- Born: Ruth Nadine Picardie 1 May 1964 Reading, Berkshire, England
- Died: 22 September 1997 (aged 33) London, England
- Cause of death: Breast cancer
- Education: Llanishen High School King's College, Cambridge
- Occupations: Journalist, editor
- Spouse: Matt Seaton ​(m. 1994)​
- Children: 2
- Relatives: Justine Picardie (sister)

= Ruth Picardie =

British writer and journalist

Ruth Nadine Picardie (1 May 1964 – 22 September 1997) was an English journalist and editor.

==Life==
Ruth Nadine Picardie was born on 1 May 1964 in Reading, Berkshire, the daughter of South African émigrés. She studied Social Anthropology at King's College, Cambridge. She worked as an editor and journalist for The Guardian and The Independent newspapers in the UK. She also contributed to other publications, including the New Statesman.

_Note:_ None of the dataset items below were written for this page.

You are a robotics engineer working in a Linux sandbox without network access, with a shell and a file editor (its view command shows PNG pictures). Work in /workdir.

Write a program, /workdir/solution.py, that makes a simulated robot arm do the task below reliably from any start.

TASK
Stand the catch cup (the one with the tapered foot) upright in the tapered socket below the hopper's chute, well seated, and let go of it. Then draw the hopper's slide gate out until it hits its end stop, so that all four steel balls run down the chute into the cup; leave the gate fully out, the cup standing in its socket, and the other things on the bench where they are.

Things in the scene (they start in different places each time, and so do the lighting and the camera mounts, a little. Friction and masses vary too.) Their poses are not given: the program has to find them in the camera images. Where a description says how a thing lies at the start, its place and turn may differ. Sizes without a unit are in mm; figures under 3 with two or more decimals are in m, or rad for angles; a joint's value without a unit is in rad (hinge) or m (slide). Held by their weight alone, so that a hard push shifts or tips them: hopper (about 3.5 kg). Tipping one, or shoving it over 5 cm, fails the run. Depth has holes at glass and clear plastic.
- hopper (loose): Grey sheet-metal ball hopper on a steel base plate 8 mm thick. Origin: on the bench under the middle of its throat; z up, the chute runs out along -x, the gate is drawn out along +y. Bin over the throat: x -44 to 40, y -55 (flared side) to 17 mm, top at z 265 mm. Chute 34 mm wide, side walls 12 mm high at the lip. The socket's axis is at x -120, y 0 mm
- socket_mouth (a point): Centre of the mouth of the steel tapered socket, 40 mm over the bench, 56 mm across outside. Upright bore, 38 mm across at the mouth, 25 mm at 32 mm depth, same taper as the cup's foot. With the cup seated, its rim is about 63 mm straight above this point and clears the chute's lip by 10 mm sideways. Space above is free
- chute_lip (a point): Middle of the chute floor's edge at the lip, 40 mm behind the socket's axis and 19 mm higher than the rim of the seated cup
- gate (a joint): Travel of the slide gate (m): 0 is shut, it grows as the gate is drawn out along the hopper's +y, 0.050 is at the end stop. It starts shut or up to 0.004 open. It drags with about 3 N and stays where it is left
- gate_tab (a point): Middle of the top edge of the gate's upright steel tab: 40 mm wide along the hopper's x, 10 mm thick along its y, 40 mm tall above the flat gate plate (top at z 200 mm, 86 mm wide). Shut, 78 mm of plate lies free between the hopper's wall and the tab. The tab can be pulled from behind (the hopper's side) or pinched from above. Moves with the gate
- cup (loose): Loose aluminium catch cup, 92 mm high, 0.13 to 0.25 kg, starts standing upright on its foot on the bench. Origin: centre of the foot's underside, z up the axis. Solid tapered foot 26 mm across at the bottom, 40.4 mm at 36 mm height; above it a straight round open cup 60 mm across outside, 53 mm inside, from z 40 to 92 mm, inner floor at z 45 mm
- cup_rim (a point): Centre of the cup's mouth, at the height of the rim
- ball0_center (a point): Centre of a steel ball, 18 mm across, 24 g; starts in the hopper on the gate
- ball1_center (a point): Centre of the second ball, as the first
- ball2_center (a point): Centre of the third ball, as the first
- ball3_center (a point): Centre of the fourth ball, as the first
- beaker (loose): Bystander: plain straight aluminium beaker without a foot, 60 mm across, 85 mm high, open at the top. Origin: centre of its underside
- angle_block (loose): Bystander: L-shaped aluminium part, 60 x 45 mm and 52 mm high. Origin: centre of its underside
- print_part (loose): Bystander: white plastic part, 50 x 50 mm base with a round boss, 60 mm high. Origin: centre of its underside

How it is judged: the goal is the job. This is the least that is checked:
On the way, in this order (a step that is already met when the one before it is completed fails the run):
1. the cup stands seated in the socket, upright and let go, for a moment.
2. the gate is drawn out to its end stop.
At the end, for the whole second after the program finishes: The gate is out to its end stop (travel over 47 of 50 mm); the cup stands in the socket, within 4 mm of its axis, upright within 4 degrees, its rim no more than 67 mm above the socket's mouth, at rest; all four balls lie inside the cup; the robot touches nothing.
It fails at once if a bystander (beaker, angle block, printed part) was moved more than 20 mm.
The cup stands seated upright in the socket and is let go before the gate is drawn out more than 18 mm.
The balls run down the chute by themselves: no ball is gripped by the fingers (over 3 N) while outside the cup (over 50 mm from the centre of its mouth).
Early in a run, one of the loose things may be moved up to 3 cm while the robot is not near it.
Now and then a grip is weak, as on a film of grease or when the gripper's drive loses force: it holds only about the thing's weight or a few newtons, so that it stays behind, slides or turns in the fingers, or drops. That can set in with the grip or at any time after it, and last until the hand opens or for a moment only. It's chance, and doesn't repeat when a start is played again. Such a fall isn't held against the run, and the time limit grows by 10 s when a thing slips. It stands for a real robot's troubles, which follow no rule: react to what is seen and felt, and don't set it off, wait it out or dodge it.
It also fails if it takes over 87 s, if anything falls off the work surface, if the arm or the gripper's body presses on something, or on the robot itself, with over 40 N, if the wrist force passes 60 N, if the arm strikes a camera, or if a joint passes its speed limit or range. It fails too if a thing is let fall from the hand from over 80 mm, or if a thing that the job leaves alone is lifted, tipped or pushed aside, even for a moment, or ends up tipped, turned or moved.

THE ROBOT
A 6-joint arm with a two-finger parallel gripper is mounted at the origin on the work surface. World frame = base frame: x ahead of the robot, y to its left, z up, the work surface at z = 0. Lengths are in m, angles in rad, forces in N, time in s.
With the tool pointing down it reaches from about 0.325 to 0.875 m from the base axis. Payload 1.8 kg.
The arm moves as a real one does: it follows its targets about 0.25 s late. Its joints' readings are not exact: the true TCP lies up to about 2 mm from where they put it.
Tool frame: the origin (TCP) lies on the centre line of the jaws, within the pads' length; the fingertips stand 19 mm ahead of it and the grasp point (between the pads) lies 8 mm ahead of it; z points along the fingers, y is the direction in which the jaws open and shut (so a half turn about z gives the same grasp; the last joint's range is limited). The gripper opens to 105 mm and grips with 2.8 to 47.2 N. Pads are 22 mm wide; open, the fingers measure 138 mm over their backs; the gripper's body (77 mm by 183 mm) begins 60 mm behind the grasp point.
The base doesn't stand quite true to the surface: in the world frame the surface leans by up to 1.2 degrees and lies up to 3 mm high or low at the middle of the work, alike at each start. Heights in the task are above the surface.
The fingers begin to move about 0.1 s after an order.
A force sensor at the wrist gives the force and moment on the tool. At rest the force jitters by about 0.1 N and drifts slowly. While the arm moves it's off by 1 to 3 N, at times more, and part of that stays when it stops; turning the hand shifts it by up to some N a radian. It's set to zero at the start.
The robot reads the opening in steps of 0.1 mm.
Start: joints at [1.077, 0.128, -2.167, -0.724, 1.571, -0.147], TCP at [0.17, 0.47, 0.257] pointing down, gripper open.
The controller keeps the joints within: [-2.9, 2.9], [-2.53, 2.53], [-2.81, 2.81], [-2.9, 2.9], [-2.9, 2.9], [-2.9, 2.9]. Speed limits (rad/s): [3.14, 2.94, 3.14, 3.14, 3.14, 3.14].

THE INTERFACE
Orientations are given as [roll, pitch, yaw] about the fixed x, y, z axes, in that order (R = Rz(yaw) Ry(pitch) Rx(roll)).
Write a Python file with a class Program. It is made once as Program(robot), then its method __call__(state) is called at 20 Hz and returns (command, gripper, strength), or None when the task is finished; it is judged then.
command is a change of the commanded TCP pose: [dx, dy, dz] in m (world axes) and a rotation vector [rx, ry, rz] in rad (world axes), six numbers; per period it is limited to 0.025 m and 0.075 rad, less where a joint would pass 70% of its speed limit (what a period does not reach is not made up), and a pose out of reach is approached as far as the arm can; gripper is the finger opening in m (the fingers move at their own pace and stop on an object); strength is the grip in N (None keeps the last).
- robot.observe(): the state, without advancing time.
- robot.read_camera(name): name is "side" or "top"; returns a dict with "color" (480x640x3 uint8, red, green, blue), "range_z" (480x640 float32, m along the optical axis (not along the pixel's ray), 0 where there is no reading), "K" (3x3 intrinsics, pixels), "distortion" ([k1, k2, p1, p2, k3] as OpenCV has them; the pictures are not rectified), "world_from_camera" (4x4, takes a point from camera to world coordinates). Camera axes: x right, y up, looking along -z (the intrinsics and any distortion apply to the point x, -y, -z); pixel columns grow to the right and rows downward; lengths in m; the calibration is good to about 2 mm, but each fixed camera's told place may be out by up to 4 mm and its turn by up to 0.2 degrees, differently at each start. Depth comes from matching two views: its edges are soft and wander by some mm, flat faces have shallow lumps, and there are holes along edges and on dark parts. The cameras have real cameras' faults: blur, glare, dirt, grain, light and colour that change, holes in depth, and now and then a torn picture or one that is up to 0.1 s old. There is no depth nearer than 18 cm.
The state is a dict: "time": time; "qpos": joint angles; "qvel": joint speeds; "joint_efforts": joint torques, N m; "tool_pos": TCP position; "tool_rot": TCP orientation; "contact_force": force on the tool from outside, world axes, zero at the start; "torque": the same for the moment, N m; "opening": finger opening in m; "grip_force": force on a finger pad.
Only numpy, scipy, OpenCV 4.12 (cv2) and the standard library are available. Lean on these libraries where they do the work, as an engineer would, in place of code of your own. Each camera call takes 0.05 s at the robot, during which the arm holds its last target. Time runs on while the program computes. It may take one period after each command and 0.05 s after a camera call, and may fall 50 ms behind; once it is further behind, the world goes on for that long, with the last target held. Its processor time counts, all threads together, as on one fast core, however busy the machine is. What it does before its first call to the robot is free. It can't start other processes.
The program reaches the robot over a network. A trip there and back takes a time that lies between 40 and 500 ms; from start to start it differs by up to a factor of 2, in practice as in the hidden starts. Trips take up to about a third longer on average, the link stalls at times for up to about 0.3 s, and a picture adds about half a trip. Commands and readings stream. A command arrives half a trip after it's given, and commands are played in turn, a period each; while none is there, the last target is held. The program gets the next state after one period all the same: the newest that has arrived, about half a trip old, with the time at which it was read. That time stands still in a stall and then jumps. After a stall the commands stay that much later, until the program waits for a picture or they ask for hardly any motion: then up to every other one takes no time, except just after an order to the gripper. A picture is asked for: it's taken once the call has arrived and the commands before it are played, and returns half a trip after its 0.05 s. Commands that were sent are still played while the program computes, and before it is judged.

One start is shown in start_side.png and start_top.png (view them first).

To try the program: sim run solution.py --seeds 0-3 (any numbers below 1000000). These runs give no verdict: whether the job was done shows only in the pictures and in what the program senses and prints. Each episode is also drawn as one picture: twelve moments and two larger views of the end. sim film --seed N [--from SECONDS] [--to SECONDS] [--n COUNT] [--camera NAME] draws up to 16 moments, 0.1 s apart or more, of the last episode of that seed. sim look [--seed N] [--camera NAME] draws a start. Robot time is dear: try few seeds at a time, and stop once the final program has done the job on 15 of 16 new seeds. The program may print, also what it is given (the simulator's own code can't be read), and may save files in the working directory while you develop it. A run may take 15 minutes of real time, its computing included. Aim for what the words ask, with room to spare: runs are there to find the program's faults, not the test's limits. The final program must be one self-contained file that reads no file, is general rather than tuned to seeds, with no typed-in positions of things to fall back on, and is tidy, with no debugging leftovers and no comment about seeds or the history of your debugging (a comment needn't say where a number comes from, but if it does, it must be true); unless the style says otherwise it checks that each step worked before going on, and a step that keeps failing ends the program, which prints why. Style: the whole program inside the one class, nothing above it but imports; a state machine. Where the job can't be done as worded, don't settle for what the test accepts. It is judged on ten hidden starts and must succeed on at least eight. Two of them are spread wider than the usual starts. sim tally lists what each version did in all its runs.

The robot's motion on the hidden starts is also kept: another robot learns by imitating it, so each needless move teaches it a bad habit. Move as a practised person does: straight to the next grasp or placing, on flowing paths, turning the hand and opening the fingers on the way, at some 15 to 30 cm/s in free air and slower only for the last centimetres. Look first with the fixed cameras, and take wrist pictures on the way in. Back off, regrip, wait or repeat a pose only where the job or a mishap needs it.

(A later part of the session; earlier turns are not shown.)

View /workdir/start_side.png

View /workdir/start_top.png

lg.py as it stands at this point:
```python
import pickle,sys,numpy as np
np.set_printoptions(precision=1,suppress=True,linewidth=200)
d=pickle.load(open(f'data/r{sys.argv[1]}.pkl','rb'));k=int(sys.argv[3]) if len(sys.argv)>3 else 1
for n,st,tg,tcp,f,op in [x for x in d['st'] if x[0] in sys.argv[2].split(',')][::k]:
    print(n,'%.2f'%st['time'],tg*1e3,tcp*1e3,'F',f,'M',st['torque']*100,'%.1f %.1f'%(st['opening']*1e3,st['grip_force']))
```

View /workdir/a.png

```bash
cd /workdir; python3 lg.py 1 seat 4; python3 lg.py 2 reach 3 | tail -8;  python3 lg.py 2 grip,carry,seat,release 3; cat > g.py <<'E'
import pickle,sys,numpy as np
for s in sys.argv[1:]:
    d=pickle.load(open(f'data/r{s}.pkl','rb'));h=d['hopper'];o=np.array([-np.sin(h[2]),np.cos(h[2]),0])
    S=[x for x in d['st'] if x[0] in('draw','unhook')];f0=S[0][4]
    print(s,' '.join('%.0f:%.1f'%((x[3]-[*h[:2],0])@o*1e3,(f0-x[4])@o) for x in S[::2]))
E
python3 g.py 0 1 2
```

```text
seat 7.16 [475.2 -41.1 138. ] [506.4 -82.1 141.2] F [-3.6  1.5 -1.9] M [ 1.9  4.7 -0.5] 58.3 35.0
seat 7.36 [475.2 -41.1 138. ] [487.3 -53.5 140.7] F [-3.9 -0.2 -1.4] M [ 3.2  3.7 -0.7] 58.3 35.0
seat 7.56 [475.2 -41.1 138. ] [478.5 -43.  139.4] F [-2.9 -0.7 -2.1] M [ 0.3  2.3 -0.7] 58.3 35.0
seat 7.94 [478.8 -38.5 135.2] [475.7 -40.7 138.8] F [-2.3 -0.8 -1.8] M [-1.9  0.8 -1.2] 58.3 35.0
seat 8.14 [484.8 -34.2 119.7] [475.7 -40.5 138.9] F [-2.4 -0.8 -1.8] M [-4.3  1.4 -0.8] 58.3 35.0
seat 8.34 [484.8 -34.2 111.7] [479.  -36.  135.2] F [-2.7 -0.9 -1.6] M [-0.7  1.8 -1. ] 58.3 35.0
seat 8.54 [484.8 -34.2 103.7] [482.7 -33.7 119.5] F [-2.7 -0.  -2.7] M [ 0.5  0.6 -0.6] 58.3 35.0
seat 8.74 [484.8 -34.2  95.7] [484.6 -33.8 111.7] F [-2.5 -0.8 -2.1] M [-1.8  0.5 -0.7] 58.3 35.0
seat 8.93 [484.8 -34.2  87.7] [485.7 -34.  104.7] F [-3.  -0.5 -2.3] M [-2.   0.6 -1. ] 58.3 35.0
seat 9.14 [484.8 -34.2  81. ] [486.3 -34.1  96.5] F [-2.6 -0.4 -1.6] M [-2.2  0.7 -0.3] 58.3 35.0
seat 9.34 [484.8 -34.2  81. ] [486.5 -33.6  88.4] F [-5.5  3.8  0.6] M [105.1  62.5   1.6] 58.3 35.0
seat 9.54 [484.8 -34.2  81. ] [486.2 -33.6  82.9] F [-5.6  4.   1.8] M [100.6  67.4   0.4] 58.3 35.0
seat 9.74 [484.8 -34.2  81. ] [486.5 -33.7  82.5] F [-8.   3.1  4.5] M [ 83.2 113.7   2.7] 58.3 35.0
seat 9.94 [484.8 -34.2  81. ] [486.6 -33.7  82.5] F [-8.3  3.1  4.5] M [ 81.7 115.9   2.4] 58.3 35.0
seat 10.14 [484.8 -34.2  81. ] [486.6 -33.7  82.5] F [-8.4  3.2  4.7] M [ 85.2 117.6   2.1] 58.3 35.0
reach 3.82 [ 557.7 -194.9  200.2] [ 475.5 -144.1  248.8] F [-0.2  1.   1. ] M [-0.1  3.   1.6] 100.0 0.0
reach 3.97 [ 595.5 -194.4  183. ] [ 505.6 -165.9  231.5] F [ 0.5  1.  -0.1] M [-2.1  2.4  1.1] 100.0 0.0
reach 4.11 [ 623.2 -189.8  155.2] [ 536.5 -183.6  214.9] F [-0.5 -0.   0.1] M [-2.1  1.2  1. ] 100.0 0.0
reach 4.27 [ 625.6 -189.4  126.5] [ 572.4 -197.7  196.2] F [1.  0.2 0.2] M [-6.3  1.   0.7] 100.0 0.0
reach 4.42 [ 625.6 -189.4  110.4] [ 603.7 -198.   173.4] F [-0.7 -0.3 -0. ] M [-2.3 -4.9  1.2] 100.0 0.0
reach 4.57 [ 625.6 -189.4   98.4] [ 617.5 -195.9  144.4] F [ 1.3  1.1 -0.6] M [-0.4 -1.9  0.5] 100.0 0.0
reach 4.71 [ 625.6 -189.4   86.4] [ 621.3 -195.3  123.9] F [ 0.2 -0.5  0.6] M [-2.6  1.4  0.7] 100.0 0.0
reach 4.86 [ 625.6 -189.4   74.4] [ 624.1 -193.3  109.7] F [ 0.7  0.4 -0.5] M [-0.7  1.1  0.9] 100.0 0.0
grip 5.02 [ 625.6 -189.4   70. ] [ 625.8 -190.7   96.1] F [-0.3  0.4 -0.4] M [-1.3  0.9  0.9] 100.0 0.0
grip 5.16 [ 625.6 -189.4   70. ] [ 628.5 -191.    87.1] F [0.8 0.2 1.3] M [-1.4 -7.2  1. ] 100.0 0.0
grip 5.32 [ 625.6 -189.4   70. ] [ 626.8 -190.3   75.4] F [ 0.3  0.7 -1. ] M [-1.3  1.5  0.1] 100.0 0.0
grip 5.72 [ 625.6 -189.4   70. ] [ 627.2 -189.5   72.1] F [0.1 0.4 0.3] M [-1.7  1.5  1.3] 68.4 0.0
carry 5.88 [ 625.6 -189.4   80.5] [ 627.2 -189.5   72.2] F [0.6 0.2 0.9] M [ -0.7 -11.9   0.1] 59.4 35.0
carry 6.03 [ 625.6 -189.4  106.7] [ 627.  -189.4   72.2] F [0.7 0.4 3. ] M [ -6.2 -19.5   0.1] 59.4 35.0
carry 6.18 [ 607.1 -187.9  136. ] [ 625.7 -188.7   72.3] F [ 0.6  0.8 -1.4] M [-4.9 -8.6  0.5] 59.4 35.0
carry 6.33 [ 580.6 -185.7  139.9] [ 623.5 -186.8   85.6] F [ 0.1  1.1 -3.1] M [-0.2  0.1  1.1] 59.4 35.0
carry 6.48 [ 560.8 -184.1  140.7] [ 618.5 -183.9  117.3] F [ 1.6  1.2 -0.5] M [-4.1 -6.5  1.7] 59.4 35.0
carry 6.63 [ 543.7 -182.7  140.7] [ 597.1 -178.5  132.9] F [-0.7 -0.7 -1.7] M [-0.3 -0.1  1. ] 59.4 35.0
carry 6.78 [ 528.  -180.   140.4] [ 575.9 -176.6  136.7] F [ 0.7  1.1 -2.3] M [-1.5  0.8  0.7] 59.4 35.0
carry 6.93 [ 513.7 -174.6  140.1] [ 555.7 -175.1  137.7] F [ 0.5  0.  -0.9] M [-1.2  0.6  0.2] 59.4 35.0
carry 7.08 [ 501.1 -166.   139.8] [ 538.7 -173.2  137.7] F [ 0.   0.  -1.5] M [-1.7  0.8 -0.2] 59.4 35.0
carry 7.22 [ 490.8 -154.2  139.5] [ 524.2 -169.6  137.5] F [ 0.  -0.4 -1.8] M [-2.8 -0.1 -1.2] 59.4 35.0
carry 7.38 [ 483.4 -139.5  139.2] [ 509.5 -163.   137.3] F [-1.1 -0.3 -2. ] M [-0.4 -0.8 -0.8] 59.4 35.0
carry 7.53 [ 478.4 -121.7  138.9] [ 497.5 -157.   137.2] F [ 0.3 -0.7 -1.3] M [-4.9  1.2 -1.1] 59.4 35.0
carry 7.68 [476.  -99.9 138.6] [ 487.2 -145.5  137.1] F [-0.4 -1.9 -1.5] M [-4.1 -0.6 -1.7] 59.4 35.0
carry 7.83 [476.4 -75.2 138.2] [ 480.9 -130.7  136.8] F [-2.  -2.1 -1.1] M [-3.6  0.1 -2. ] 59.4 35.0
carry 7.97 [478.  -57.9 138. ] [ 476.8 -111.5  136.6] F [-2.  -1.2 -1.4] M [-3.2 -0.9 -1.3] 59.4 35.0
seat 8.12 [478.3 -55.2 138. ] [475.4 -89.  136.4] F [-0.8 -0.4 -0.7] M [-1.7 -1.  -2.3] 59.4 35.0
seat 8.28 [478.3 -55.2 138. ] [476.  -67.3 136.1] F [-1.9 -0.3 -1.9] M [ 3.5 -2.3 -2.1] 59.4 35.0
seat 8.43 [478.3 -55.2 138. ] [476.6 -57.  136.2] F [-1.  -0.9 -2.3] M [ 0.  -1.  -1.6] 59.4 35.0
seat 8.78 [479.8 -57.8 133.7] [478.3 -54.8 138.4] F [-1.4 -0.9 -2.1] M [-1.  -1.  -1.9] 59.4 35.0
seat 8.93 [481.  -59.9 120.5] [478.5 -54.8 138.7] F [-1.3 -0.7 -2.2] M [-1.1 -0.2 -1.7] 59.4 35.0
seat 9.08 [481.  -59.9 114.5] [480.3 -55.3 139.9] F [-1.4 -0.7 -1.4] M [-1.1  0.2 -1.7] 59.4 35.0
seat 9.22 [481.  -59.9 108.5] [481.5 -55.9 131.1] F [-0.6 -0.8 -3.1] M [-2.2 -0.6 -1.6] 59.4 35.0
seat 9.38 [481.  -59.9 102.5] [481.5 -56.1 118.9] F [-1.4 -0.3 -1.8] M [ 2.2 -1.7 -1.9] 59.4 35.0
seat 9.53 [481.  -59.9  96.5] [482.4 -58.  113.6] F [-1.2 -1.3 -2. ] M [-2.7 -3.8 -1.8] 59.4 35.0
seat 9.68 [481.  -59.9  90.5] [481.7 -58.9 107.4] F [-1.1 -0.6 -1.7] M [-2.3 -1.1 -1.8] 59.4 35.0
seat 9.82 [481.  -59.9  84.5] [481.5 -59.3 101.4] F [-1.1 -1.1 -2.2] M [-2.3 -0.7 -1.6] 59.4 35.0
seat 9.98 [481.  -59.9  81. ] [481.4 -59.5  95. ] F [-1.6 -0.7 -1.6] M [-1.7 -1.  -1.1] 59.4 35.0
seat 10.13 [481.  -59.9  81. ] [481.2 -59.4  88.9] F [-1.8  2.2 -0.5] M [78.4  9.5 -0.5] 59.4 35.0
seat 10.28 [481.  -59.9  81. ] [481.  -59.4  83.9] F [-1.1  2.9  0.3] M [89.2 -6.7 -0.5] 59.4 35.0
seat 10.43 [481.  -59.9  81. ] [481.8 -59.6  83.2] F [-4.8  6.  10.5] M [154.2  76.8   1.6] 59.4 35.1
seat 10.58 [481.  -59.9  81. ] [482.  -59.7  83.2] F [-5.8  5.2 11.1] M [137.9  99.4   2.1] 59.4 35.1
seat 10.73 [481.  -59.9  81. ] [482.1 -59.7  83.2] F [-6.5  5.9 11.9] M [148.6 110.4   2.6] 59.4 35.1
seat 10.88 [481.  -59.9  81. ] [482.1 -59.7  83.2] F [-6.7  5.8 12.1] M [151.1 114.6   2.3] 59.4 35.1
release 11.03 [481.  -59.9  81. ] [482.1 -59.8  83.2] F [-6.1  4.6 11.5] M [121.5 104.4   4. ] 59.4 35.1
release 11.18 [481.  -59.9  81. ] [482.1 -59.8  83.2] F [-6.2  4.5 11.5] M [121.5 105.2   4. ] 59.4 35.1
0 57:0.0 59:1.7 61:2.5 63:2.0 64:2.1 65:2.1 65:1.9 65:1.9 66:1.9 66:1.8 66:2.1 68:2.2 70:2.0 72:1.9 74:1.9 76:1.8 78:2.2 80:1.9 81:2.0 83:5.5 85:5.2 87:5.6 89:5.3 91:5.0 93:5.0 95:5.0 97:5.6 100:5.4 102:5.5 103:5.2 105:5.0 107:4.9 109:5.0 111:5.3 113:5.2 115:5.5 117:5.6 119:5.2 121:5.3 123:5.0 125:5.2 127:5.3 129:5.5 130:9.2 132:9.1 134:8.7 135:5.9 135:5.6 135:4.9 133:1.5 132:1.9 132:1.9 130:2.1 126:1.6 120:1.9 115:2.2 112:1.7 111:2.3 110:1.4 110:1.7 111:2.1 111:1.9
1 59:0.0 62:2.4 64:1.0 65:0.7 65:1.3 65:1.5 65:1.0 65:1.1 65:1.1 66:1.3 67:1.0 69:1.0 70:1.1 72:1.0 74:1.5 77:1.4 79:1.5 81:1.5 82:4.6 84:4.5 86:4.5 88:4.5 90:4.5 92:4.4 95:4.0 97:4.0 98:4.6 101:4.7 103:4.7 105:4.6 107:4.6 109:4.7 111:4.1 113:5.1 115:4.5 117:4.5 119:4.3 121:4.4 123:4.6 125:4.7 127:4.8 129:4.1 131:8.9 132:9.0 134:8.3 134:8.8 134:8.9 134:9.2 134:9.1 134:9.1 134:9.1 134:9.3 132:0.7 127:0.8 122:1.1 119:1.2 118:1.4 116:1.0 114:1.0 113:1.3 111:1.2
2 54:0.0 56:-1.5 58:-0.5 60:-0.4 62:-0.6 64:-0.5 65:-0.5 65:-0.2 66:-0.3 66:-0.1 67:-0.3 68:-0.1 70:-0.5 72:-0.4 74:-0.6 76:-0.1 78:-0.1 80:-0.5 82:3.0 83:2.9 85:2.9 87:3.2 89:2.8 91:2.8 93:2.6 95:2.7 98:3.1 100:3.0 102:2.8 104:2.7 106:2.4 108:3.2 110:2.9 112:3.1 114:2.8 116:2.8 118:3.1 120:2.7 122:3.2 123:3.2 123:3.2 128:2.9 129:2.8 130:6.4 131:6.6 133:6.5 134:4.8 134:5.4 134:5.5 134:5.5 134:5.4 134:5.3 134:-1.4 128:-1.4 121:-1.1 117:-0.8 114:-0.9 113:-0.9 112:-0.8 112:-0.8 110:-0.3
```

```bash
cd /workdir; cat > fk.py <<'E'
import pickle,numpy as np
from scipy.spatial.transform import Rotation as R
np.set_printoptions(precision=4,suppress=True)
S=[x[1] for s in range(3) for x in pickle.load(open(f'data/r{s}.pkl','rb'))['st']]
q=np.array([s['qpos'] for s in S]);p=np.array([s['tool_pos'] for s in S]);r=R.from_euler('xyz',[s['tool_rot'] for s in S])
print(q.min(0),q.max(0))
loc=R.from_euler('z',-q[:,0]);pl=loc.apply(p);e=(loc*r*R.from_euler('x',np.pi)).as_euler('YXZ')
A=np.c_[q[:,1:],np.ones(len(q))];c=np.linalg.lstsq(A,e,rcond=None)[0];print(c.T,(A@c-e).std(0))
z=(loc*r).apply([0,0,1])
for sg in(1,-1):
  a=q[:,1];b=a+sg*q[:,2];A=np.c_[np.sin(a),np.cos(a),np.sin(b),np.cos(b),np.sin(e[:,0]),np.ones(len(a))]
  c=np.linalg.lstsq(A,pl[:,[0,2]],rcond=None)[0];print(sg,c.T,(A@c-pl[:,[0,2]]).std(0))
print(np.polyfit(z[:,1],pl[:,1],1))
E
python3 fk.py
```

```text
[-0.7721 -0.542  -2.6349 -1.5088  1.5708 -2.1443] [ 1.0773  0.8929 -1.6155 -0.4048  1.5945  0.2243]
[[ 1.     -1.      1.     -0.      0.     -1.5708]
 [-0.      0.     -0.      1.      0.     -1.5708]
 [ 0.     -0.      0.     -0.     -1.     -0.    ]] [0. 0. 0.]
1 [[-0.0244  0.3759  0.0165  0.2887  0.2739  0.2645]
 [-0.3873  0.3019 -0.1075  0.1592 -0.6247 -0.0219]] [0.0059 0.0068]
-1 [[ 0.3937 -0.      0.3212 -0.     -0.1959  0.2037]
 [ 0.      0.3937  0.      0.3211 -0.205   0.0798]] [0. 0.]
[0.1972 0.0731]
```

Her memoir of living with breast cancer, Before I Say Goodbye, was published posthumously in 2000, culled from five columns written for The Observers magazine Life, and from her personal correspondence. These were collected and edited by her husband Matt Seaton and her sister Justine Picardie.

Picardie married Seaton in Worthing, West Sussex, in 1994. They had two children. Seaton was a keen competitive cyclist and is the author of The Escape Artist, which concentrates on his love of amateur cycling but also chronicled his wife's breast cancer.

Picardie died in Lambeth, London, aged 33. Her sister Justine, along with Beth Wagstaff (who soon afterward became another victim of the disease), established The Lavender Trust in her sister's memory. The Trust focuses on raising funds and support for younger women suffering from breast cancer. Picardie and Wagstaff's surgeon, Puvaneswary Markandoo, was subsequently found responsible for other misdiagnosis and negligence in surgical operations on women, and was removed from the medical register ("struck off") by the General Medical Council in December 2011.